Is this a fact to turn off smart tags? <meta name="MSSmartTagsPreventParsing" content="TRUE"> Should I insert this code in "every" site that I build?

Ron

tedster

4:27 pm on Apr 13, 2005 (gmt 0)

WebmasterWorld Senior Member 10+ Year Member



You can if you feel particularly worried, but after the big flap that IE smart tags caused in the beginning, they are not currrently implemented in IE -- and Microsoft would be foolish (to the point of major self-injury) to try it any time soon.

labeler2003

8:29 pm on May 9, 2005 (gmt 0)

10+ Year Member



I use Dreamwaver 4-10 hours a day and have not seen smart tags appear by themselves.

However, I do see them frequently appear in my code. I do a lot of cut and pasting from Microsoft Word. My clients send text created in Word, which loads the text with tags. I usually copy it to Notepad first, which cleans it up. But sometimes I forget (or I'm lost in the ozone or something like that) and it get's pasted into Dreamweaver, blogger.com, or whatever I'm using--and along come a load of tags.

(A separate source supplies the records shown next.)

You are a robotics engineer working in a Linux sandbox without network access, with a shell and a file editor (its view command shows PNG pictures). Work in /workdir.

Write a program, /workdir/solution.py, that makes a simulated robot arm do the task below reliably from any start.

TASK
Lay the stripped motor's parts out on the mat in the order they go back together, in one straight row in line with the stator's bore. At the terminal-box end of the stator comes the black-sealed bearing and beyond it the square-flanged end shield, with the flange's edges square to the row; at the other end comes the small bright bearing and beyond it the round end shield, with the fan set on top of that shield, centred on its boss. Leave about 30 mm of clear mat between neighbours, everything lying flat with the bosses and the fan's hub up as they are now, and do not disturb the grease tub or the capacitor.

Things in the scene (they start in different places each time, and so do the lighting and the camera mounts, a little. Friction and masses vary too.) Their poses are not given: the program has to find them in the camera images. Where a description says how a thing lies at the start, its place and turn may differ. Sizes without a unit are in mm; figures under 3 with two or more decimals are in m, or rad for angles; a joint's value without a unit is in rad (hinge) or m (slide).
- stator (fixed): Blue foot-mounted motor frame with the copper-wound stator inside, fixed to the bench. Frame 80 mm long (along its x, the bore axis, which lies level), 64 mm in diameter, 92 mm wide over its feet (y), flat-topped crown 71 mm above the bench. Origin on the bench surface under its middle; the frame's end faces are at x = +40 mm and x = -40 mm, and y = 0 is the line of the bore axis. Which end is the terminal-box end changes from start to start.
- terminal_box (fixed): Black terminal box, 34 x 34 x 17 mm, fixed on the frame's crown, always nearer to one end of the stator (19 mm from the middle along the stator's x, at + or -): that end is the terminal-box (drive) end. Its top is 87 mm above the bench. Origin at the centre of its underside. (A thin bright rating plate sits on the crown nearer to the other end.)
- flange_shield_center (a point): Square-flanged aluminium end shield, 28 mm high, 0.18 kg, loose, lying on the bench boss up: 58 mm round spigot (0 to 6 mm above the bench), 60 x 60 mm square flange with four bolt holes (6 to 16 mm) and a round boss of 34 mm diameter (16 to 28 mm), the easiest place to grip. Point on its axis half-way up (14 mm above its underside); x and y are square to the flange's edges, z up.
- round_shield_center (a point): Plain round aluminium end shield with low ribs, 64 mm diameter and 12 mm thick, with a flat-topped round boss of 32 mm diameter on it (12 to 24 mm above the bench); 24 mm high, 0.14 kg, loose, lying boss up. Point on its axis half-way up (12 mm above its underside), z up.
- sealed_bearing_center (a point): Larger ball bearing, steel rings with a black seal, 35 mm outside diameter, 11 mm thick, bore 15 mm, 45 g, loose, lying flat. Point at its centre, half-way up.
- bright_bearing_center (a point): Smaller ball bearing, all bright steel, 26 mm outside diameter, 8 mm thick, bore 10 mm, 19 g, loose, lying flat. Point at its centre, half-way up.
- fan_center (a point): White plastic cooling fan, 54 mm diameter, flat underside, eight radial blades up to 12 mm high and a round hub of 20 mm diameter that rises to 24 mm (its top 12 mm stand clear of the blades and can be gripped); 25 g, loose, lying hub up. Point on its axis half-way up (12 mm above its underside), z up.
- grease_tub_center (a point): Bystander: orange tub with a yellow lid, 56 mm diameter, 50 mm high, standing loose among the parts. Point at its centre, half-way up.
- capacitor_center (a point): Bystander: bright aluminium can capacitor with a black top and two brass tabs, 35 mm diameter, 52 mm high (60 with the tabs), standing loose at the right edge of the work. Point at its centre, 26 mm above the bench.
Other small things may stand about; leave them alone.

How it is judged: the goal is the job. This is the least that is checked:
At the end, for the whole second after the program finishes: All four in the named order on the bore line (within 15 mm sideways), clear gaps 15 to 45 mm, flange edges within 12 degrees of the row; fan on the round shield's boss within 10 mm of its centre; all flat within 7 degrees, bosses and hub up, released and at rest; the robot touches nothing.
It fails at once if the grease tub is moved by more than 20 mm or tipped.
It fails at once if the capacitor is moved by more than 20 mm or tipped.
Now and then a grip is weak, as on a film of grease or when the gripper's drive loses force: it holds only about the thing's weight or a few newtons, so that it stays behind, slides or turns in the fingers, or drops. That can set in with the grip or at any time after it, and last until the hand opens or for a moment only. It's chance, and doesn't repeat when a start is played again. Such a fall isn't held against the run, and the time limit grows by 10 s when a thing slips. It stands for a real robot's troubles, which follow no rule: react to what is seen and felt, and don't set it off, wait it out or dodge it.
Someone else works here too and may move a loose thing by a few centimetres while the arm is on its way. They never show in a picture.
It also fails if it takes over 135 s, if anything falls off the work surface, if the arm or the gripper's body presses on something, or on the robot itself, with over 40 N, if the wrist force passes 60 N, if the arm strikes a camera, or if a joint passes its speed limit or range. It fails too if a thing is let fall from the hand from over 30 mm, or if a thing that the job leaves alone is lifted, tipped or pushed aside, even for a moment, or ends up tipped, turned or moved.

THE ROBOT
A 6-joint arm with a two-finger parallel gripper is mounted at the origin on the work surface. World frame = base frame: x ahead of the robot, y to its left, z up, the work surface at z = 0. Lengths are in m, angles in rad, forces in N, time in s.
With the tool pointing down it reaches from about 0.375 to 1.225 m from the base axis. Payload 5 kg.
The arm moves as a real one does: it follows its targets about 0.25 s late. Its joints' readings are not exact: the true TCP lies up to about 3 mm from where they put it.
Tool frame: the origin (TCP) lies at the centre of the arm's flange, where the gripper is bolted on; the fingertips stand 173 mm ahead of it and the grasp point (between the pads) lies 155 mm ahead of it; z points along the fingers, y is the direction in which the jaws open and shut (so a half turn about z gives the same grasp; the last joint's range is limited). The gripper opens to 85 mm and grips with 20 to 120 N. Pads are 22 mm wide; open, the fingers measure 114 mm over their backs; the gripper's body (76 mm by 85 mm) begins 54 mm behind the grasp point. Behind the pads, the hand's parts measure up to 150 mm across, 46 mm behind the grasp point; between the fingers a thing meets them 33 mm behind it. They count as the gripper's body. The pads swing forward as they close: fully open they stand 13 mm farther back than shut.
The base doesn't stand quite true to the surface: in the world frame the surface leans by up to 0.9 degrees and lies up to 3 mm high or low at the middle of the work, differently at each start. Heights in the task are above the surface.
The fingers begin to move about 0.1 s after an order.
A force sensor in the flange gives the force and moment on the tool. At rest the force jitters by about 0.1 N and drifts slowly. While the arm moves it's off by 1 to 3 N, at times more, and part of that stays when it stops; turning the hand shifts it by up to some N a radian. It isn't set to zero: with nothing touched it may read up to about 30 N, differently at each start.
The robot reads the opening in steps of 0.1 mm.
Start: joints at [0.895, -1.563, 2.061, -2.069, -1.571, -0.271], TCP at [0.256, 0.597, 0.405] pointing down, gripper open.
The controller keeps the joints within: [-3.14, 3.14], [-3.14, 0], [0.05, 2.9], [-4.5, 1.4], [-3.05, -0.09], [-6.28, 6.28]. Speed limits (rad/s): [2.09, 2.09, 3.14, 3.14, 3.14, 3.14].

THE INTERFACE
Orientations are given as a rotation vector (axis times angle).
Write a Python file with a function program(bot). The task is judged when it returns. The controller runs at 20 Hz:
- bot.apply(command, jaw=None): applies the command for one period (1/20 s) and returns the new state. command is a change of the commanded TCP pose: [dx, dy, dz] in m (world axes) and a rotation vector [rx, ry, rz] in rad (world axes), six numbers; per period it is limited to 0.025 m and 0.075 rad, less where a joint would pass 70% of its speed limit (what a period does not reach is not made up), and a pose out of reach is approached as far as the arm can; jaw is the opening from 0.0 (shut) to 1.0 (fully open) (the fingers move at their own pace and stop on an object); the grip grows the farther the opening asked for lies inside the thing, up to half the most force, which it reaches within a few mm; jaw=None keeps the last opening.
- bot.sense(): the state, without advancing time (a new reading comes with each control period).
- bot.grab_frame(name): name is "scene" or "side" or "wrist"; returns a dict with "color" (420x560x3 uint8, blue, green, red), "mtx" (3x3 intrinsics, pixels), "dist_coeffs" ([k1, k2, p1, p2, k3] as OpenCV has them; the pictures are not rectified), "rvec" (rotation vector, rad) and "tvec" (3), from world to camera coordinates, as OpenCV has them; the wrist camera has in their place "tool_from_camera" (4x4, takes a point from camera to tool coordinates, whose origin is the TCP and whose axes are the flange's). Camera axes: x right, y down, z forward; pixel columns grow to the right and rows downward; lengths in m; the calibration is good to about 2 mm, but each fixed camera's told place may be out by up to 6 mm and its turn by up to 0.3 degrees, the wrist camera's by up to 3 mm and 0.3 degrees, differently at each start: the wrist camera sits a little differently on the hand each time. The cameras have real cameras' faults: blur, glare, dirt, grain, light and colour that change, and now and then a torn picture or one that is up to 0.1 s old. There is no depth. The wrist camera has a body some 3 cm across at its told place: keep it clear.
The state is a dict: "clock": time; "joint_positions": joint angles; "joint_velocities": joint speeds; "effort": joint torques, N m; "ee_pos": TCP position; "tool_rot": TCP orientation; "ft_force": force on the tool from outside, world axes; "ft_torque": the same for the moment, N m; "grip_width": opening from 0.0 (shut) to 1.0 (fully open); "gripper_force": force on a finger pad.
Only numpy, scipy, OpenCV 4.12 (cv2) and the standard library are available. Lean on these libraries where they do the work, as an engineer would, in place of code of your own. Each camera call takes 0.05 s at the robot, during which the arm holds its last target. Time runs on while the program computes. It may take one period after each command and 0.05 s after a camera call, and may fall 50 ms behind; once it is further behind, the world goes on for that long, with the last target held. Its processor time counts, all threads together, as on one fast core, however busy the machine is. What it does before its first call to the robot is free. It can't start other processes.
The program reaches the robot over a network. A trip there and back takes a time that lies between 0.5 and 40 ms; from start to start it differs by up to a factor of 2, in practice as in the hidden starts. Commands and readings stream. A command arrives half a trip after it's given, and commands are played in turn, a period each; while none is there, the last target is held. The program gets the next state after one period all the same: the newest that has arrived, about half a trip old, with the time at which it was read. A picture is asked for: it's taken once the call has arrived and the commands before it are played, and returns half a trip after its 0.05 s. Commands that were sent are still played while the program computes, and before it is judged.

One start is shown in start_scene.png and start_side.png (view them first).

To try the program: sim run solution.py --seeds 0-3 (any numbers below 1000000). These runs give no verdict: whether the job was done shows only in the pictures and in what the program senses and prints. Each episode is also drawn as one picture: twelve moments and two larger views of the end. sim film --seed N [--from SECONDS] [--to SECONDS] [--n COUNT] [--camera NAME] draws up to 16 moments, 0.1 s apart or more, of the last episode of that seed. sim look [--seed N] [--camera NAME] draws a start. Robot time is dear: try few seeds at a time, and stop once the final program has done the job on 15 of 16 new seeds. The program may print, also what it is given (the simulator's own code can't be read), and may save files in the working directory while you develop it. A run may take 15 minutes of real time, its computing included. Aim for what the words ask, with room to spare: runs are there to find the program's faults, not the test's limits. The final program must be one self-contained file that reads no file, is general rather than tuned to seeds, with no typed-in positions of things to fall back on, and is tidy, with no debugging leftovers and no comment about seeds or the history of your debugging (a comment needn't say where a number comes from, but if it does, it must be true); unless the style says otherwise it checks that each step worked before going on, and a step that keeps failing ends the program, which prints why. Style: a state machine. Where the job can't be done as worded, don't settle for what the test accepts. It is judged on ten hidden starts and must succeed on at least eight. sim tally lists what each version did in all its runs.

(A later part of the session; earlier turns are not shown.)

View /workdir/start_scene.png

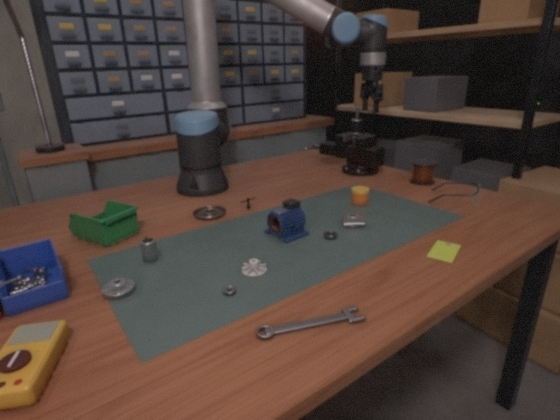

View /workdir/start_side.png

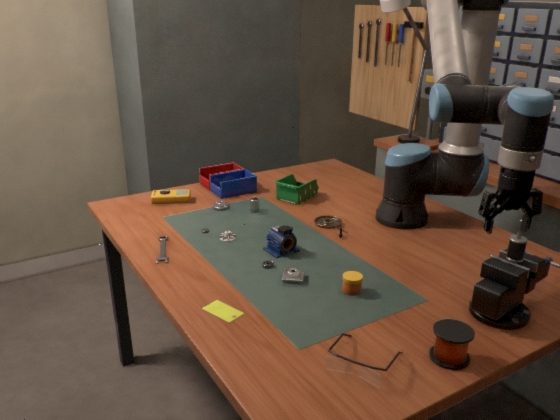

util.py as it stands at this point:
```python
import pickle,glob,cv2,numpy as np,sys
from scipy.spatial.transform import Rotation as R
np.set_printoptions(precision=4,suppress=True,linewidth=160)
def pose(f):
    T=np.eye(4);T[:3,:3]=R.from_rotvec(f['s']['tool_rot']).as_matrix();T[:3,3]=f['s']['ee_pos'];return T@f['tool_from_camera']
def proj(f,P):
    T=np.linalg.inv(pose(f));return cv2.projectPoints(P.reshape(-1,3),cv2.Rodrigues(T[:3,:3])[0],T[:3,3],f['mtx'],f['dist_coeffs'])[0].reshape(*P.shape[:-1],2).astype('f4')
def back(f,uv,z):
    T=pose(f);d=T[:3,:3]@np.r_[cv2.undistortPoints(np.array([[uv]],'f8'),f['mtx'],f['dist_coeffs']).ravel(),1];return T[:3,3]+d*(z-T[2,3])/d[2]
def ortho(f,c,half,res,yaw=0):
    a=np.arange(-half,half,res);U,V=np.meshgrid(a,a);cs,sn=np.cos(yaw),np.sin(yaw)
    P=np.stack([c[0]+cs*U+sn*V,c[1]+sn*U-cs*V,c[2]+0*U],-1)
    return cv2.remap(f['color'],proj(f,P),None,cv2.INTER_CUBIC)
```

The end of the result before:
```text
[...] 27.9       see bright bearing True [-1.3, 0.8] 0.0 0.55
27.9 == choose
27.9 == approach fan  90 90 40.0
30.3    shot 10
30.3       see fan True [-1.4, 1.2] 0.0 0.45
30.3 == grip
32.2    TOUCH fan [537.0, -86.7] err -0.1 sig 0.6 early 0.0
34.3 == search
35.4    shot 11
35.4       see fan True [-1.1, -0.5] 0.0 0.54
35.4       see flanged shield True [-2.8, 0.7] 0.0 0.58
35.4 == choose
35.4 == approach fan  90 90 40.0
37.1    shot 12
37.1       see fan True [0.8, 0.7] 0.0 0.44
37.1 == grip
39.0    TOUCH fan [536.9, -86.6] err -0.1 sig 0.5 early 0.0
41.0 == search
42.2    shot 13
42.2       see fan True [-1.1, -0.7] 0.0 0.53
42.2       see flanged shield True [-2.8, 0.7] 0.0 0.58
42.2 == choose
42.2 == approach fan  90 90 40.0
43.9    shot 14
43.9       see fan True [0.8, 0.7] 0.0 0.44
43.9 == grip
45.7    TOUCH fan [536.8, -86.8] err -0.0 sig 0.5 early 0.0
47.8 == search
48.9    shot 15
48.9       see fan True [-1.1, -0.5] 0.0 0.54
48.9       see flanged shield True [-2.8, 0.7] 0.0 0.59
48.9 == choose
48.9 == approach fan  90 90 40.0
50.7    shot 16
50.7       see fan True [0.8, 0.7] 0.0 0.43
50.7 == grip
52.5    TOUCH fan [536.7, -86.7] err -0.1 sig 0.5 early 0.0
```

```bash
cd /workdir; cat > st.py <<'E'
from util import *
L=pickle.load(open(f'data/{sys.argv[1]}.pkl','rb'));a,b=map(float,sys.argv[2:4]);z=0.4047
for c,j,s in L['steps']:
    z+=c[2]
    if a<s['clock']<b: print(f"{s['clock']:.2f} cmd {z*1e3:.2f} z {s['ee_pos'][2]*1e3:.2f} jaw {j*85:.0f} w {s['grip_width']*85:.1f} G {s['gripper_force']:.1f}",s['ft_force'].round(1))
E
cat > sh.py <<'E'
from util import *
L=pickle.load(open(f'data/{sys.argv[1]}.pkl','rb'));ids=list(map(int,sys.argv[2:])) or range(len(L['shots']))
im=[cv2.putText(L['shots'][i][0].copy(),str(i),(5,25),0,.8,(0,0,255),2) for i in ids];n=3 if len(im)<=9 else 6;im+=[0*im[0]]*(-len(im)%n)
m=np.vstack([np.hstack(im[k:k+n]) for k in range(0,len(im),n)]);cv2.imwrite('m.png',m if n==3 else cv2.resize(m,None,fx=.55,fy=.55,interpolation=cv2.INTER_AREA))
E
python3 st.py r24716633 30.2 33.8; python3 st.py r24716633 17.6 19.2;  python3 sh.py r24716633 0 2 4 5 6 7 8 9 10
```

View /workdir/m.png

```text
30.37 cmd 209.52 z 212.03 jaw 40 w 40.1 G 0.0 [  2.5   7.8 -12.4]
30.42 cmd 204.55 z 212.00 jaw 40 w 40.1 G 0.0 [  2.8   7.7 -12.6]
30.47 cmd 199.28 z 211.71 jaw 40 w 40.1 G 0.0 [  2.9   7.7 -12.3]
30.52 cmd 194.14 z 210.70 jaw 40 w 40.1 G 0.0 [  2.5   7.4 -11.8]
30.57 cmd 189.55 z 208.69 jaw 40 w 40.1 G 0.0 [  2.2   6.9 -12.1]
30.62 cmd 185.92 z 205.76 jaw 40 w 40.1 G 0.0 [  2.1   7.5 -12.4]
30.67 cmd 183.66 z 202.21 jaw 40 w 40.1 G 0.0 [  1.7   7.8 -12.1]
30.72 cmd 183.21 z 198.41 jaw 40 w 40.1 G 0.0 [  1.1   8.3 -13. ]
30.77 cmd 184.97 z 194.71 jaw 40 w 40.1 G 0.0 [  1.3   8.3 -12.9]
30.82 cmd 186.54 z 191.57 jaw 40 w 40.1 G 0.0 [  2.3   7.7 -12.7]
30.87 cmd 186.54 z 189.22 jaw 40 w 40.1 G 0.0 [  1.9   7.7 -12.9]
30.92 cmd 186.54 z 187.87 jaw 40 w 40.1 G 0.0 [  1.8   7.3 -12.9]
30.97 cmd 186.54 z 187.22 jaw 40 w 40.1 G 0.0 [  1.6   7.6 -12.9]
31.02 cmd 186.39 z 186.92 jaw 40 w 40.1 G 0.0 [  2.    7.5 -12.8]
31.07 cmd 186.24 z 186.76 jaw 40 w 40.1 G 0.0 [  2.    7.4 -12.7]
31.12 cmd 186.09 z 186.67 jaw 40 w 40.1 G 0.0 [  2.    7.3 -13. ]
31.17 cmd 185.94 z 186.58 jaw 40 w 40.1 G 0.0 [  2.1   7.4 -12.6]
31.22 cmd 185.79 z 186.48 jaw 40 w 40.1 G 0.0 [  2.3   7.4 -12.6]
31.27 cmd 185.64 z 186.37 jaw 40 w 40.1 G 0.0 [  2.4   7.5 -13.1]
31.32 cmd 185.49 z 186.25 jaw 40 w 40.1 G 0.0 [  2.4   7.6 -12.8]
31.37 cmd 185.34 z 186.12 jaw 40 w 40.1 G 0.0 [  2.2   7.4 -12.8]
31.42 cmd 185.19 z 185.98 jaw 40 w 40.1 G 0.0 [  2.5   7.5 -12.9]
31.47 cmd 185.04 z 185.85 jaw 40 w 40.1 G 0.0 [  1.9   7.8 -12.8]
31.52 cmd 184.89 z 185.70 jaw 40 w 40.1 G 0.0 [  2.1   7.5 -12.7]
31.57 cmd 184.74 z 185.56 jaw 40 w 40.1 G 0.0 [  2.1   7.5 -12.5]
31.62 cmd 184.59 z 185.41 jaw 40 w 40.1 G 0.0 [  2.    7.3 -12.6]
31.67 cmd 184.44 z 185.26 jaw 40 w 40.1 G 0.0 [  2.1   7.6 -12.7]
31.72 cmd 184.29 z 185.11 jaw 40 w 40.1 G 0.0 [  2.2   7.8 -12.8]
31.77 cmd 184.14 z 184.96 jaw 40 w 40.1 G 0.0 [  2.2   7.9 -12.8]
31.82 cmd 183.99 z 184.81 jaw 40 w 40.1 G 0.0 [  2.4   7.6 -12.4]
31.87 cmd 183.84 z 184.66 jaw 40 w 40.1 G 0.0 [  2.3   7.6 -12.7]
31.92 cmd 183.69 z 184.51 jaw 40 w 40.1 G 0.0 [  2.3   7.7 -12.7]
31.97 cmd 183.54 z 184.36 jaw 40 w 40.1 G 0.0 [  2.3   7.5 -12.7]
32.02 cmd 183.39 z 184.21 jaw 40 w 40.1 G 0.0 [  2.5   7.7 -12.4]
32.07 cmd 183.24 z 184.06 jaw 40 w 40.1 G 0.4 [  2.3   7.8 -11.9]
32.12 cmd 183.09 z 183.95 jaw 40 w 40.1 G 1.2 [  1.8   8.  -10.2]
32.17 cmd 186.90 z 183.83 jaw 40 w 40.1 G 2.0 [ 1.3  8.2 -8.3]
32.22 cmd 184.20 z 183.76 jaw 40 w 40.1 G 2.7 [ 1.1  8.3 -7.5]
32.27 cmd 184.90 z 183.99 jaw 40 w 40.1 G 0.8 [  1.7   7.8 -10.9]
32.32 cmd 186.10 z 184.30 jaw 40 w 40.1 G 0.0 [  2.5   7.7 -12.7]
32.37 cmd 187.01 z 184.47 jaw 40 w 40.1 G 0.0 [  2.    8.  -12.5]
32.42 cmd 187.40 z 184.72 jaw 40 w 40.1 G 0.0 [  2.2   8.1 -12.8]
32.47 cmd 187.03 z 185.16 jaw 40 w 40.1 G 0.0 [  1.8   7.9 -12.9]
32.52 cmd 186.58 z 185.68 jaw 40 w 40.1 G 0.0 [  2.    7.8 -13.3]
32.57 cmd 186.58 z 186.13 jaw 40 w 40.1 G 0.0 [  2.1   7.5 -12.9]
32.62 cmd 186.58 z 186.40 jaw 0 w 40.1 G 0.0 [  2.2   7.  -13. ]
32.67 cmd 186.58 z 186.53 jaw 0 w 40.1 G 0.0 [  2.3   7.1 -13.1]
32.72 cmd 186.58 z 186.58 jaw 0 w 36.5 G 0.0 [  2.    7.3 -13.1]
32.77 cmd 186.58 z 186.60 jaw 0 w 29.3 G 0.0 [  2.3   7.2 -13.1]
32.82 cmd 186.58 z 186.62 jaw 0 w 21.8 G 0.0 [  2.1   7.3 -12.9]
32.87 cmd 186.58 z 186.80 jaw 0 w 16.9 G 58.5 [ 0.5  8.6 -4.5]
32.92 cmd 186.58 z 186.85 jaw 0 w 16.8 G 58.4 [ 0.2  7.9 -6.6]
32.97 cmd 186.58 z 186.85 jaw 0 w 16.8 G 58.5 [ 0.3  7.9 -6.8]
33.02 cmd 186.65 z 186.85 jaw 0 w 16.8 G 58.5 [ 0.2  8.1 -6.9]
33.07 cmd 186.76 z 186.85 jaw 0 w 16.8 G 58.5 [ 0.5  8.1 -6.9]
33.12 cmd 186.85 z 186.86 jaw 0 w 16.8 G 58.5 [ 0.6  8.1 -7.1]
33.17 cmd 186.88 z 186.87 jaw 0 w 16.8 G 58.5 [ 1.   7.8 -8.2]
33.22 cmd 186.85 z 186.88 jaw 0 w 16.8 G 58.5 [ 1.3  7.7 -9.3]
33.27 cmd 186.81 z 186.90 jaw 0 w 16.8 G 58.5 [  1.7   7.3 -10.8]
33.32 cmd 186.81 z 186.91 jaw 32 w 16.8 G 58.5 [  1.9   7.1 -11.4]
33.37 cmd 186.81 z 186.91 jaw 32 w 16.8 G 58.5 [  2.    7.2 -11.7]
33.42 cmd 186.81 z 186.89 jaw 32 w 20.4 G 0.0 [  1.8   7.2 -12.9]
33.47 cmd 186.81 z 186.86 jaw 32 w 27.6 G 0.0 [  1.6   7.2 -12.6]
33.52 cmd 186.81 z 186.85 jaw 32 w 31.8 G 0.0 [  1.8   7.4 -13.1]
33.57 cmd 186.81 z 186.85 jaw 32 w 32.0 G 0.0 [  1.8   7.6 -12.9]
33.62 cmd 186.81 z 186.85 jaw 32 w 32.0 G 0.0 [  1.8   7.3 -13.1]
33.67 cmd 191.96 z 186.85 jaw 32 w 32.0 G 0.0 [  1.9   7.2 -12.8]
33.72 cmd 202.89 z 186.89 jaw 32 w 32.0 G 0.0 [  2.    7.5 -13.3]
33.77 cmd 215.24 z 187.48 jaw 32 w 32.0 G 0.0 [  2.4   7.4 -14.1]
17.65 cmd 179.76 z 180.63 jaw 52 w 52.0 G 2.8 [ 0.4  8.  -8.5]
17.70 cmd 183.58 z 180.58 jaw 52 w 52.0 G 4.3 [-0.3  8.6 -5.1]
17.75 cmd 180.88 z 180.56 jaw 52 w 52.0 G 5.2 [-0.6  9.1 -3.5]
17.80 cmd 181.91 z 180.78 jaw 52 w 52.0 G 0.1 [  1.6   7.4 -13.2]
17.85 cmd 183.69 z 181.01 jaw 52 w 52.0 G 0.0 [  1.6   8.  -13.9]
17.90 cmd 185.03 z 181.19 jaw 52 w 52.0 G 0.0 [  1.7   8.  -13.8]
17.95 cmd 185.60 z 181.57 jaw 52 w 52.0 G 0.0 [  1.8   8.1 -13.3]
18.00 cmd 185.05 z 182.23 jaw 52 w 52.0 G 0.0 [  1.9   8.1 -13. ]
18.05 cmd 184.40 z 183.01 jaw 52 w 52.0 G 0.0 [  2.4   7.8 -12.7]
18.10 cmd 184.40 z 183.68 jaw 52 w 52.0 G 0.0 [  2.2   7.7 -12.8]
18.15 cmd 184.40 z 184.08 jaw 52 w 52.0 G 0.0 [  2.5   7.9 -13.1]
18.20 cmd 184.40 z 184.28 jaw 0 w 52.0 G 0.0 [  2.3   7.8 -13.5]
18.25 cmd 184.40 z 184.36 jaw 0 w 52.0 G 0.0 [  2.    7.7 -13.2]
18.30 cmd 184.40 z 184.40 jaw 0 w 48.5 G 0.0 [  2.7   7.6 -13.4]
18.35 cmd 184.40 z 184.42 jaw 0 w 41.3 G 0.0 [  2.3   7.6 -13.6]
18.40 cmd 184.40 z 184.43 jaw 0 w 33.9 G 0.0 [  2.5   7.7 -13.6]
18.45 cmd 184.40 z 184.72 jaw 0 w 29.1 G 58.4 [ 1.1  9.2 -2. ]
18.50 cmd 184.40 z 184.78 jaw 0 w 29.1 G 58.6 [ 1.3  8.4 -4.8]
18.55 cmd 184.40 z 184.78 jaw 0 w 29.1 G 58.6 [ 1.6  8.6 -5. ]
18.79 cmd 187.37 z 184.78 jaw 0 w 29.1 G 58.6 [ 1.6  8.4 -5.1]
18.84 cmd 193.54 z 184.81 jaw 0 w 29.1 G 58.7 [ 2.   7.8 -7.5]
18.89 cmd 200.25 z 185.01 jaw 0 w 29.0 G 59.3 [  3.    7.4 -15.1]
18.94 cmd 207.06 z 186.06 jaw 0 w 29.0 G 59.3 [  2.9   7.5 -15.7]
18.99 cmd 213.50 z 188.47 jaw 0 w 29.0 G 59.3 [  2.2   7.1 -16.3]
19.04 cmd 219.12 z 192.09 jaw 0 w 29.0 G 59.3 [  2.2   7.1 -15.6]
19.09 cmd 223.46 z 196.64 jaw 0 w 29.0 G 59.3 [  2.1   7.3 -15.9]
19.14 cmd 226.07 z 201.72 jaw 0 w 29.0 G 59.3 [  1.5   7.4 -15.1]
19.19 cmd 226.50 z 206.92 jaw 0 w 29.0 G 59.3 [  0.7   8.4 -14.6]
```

So, if at anytime in the past something had been copied from a Microsoft product, and then maybe deleted or relocated, the tags would be left behind in the web page.

tedster

9:36 pm on May 9, 2005 (gmt 0)

WebmasterWorld Senior Member 10+ Year Member



It's amazing to me how many emails I open in my non-MS email client that show those danged MS Office smart tags. I even have a client who sends out 50,000 plus mass emails with smart tag xml in them! I've been sending them screenshots, etc, but they still continue, even after other good clients broguht it to their attention.

bartainer

1:01 pm on May 25, 2005 (gmt 0)

10+ Year Member



Does Notebook eliminate all the junk, including smart tags?